7. Neste sentido, Menezes Leitão, O Enriquecimento Sem Causa no Direito Civil citado, págs. 946-947, onde se lê que a «letra da lei parece inclinar-se para a primeira solução, uma vez que se refere à hipótese de a lei facultar esse outro meio e não à sua possibilidade concreta de exercício, que muitas vezes é prejudicada pela inércia do titular do direito». Na jurisprudência, Ac. do STJ, de 26.05.2015, João Camilo, Processo n.º 169/13.4TCGMR.G2.S1, onde se lê que «sempre que outro meio judicial for suficiente para restabelecer o equilíbrio da situação não haverá lugar, por não verificada a subsidiariedade, à acção de enriquecimento sem causa, sob pena de ela ser admitida em praticamente todas as hipóteses de pedido condenatório, como verdadeira panaceia para decisões judiciais transitadas em julgado (e eventualmente, injustas ou apenas incompreendidas) ou até para eventuais negligências das partes na condução das respectivas posições jurídicas no processo».
8. Neste sentido, Mário Júlio de Almeida Costa, Direito das Obrigações, 4ª edição, Coimbra Editora, pág. 329, onde se lê que à «inexistência da acção normalmente adequada equipara-se a circunstância de esta não poder ser exercida em consequência de um obstáculo legal (prescrição, caducidade), ou de não poder sê-lo utilmente por razões de facto (“maxime” a insolvência do devedor).Também neste caso deverá o interessado recorrer à pretensão de enriquecimento». Ainda Júlio Manuel Vieira Gomes, O Conceito de Enriquecimento, O Enriquecimento Forçado e os Vários Paradigmas do Enriquecimento Sem Causa citado, págs. 421 e 422, onde se lê que a subsidiariedade referida «deve ser entendida (…) sem exagero, apenas subsistindo uma situação que justifica a invocação da subsidiariedade quando o outro mecanismo permite atingir idêntico resultado e até, eventualmente, quando não se revela mais oneroso para o agente, Só nesta hipótese é que exige genuíno concurso de pretensões e o enriquecimento sem causa deve ceder o primado a outras instituições, mormente a responsabilidade civil e a acção de reivindicação».

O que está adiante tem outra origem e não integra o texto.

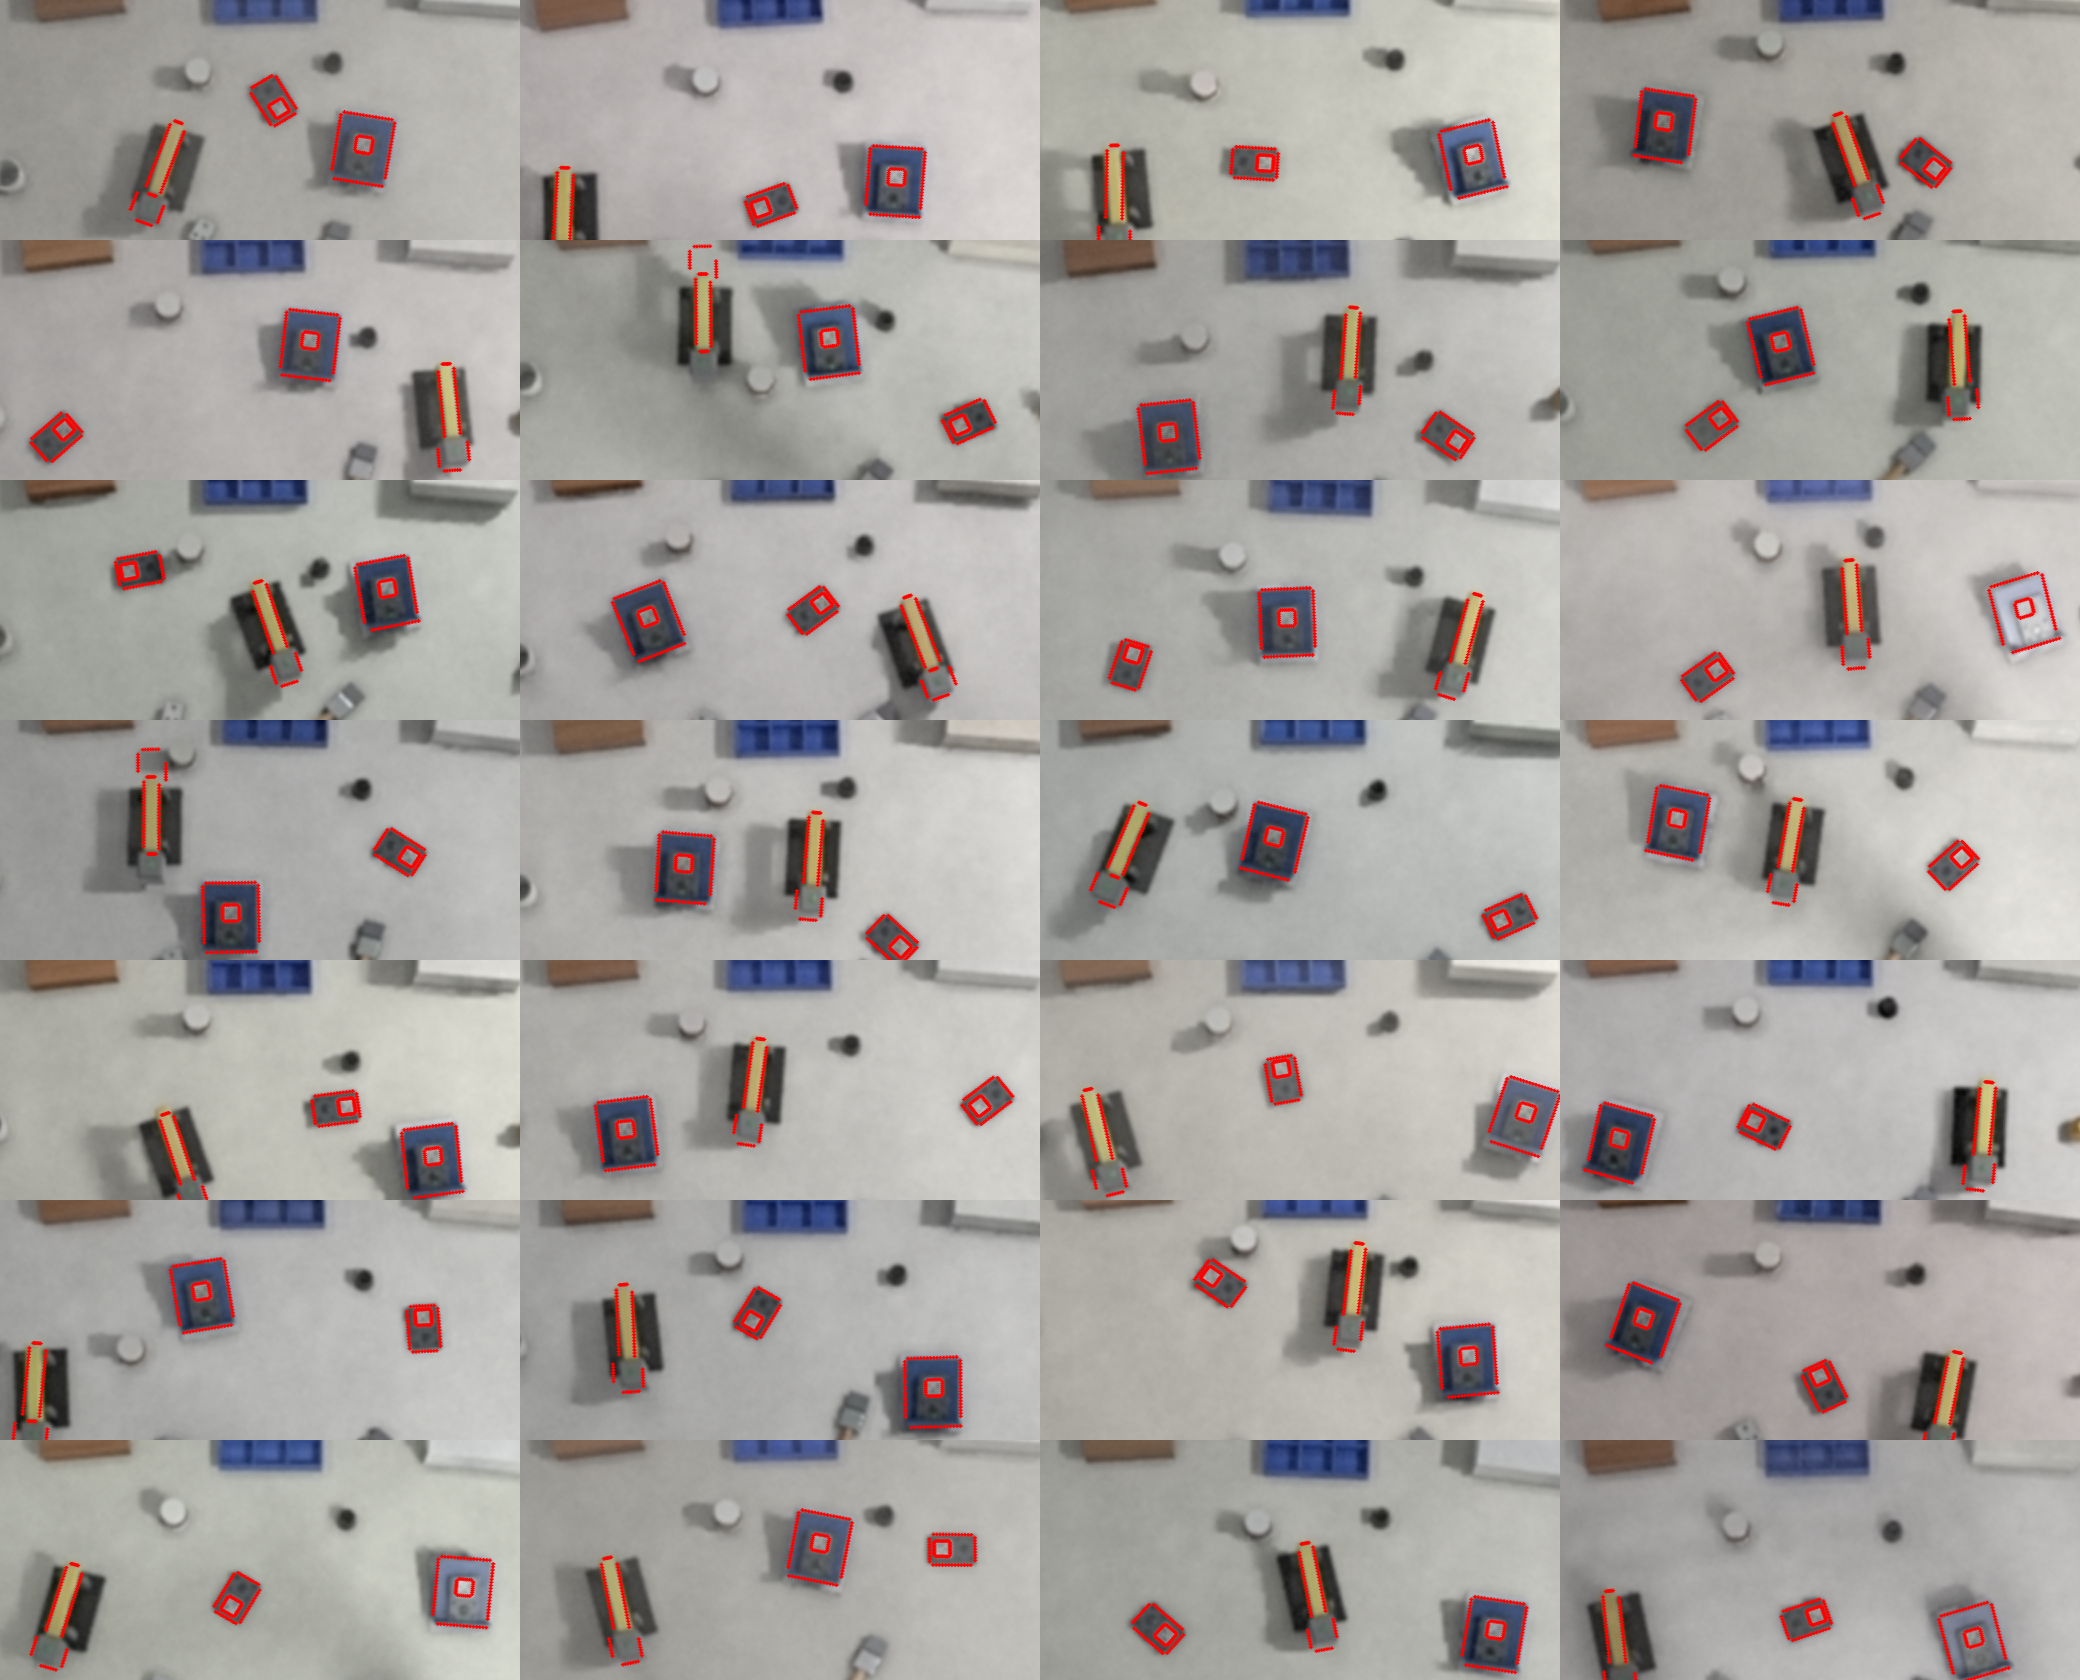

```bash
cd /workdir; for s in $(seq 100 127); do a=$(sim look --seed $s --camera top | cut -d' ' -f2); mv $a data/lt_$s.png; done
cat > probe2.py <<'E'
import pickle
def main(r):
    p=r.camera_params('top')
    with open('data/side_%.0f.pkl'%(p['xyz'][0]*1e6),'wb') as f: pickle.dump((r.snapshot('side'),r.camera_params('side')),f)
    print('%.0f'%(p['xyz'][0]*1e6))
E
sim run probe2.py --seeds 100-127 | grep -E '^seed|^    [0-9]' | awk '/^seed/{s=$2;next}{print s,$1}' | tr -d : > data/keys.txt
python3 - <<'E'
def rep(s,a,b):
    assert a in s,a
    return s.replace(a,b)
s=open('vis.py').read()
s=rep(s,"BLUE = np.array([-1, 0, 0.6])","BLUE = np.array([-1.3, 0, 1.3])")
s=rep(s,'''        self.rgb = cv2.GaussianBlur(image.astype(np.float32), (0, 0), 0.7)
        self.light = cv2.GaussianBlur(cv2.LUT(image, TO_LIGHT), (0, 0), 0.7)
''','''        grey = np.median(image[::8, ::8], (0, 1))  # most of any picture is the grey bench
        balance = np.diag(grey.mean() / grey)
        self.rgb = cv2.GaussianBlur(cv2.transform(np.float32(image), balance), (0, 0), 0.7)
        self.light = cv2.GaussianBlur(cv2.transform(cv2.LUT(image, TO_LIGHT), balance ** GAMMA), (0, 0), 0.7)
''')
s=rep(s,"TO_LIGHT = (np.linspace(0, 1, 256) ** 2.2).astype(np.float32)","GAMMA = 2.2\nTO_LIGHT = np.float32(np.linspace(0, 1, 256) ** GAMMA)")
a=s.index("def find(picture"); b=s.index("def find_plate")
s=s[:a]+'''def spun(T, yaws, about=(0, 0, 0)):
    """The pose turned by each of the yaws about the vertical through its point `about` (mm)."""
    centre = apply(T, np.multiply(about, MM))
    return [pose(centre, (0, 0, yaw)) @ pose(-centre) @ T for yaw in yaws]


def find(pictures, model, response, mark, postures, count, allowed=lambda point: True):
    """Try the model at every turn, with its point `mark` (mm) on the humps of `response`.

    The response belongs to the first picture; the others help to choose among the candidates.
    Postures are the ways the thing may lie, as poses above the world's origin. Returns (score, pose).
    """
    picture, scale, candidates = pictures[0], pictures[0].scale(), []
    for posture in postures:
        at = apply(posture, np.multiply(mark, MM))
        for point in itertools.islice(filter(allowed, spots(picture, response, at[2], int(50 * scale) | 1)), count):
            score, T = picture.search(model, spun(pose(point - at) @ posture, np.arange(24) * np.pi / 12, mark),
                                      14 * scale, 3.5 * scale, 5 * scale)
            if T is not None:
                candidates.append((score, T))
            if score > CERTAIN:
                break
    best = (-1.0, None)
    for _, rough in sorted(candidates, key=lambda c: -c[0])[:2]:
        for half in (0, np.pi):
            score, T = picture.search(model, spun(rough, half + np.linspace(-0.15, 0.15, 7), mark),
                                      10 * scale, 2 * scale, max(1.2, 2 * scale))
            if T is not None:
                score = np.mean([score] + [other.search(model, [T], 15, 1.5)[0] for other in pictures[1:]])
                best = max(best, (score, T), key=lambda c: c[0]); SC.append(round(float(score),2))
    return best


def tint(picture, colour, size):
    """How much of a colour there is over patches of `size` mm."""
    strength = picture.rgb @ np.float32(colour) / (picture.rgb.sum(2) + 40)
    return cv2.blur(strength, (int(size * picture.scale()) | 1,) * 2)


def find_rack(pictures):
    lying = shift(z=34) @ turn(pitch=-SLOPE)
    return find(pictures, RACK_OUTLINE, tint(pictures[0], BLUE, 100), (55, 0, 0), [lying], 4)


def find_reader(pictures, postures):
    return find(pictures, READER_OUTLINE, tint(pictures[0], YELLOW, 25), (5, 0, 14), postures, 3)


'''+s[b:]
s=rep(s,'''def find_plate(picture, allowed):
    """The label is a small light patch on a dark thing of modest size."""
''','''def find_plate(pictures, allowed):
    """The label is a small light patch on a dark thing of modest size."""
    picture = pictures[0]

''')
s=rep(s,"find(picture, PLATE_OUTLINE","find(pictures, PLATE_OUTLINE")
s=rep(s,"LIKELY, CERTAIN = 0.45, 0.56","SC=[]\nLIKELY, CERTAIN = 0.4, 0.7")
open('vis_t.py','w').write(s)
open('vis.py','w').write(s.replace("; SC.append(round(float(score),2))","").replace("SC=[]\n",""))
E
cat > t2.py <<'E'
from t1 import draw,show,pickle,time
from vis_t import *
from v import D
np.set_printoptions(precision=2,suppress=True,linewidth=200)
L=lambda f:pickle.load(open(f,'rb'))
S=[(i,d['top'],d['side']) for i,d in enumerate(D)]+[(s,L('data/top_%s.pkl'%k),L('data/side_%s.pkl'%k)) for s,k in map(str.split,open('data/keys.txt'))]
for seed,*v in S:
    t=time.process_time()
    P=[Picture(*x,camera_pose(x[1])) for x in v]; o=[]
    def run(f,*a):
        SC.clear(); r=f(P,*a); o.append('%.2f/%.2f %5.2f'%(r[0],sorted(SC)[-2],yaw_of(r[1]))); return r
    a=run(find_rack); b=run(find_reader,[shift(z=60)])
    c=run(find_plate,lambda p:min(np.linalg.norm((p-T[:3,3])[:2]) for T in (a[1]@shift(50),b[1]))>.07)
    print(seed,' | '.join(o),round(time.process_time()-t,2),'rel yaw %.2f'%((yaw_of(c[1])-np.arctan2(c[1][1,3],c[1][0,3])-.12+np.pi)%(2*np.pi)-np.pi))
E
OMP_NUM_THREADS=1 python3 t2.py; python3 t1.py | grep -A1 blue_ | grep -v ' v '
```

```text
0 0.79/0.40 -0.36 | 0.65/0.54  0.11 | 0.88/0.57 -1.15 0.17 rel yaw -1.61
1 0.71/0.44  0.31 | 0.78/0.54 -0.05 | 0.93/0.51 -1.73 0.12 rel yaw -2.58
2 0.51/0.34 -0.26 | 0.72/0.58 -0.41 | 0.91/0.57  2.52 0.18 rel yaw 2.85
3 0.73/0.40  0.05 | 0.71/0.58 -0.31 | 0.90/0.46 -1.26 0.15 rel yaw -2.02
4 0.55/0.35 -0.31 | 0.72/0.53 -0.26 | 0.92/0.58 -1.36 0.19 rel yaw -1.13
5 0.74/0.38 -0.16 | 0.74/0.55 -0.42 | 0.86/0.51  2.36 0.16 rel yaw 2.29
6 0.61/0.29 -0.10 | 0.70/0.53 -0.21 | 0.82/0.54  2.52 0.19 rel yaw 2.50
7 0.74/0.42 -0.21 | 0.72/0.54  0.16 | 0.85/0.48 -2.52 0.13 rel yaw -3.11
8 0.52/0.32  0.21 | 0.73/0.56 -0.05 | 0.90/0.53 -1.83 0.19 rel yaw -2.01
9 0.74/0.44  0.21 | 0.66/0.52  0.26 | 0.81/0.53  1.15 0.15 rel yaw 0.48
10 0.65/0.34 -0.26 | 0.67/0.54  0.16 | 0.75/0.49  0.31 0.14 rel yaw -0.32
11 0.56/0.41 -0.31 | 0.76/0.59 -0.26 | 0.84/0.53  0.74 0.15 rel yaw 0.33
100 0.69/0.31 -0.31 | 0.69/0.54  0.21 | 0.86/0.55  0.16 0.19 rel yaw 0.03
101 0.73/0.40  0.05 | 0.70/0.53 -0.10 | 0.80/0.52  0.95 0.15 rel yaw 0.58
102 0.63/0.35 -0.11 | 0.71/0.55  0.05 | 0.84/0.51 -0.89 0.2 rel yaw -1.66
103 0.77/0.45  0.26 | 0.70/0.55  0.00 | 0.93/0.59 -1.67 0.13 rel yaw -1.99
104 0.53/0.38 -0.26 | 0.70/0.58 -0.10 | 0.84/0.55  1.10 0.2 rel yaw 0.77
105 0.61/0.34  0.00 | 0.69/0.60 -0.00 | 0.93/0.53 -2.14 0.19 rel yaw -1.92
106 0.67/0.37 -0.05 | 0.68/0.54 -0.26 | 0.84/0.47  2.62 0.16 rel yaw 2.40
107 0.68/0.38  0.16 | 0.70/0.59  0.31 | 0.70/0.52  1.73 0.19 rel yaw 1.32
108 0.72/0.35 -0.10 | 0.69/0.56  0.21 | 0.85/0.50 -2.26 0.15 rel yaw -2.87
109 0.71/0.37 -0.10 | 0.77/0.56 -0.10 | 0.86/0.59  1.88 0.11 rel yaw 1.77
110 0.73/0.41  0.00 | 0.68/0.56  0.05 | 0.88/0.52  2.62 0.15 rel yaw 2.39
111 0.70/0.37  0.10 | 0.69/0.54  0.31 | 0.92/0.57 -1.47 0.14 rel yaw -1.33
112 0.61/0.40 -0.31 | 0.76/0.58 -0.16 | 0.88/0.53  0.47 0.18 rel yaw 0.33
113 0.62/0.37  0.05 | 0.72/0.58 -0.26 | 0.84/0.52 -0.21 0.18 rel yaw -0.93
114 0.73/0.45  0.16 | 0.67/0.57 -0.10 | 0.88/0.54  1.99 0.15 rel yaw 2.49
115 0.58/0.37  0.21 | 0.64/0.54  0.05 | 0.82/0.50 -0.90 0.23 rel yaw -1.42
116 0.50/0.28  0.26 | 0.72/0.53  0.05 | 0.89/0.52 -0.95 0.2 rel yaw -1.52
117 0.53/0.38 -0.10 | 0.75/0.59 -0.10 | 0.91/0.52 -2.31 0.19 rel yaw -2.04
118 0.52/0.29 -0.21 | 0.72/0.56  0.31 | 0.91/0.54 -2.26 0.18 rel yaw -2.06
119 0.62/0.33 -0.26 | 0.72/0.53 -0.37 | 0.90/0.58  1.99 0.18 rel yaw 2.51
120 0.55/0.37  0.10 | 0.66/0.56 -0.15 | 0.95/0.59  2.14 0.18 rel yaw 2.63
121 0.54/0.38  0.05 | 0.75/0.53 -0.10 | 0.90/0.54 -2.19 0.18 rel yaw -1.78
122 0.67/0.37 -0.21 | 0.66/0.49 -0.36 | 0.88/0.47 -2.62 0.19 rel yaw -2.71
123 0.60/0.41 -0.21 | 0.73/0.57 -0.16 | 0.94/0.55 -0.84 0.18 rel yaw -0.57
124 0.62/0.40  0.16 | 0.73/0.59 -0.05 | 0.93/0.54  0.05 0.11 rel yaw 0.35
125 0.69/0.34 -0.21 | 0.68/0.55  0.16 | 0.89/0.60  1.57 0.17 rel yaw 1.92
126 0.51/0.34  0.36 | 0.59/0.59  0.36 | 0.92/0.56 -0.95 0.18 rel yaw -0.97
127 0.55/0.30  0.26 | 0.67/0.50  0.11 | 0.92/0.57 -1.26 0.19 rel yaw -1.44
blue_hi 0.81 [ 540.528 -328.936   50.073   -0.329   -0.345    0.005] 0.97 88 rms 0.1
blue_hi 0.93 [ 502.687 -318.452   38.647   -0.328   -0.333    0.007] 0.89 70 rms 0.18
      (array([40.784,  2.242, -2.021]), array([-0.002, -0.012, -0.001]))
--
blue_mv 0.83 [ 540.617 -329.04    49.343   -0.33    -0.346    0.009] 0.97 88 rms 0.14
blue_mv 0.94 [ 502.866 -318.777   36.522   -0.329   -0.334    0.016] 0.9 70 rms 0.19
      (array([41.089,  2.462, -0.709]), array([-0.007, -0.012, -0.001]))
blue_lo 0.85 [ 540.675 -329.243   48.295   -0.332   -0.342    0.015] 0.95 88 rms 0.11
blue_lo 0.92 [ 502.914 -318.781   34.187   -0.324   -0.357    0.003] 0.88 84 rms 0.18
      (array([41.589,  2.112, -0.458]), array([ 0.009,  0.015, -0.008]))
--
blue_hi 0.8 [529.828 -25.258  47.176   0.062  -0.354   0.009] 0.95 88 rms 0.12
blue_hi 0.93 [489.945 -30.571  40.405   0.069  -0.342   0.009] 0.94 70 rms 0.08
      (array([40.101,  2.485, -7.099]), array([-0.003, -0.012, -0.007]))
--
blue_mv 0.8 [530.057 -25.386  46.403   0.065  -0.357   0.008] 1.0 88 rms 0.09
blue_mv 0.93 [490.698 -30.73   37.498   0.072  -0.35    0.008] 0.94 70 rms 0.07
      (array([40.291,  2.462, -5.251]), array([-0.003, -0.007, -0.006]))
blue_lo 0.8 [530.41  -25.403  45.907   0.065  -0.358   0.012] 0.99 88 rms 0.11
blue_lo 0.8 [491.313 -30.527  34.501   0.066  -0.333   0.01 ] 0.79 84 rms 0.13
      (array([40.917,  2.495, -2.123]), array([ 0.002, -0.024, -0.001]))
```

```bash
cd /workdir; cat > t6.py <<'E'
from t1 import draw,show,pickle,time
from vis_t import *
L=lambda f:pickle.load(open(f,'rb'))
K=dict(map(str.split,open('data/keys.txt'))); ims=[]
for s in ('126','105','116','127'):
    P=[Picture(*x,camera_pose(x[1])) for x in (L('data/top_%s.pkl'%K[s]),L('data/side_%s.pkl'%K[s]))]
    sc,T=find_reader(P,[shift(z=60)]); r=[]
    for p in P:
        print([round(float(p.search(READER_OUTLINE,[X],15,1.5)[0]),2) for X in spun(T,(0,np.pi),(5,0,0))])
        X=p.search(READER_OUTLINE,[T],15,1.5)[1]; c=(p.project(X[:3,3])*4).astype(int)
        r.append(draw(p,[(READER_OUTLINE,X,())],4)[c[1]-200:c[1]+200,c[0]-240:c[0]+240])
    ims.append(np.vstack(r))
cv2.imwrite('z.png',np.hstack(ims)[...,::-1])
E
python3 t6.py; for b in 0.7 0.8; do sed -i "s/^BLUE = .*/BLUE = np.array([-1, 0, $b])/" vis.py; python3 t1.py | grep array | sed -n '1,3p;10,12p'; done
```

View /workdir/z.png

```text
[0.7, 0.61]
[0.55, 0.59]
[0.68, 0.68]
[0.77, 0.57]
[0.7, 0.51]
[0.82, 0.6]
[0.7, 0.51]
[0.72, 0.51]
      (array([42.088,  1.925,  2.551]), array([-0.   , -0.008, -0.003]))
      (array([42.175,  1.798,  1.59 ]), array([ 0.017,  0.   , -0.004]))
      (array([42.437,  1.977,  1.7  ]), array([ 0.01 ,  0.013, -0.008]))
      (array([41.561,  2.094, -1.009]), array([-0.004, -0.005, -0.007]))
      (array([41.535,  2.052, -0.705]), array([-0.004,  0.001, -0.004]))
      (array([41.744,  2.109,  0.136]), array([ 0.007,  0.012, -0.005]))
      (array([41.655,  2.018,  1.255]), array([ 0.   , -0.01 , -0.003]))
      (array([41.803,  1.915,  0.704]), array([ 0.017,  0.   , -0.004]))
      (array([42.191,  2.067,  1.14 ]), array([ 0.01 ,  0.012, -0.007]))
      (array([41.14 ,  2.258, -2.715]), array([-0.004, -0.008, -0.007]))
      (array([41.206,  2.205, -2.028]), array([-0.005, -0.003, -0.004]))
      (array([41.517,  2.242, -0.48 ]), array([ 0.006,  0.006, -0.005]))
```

9. Neste sentido, Ac. da RC, de 17.09.2013, Teles Pereira, Processo n.º 64/09.1TBTMR.C1, onde se lê que, no caso da «invocação de ter existido um mútuo sem que se tenha logrado prová-lo, a acção improcede, sendo descabido determinar a restituição do que foi prestado aos alegados mutuários com base no suposto enriquecimento sem causa destes».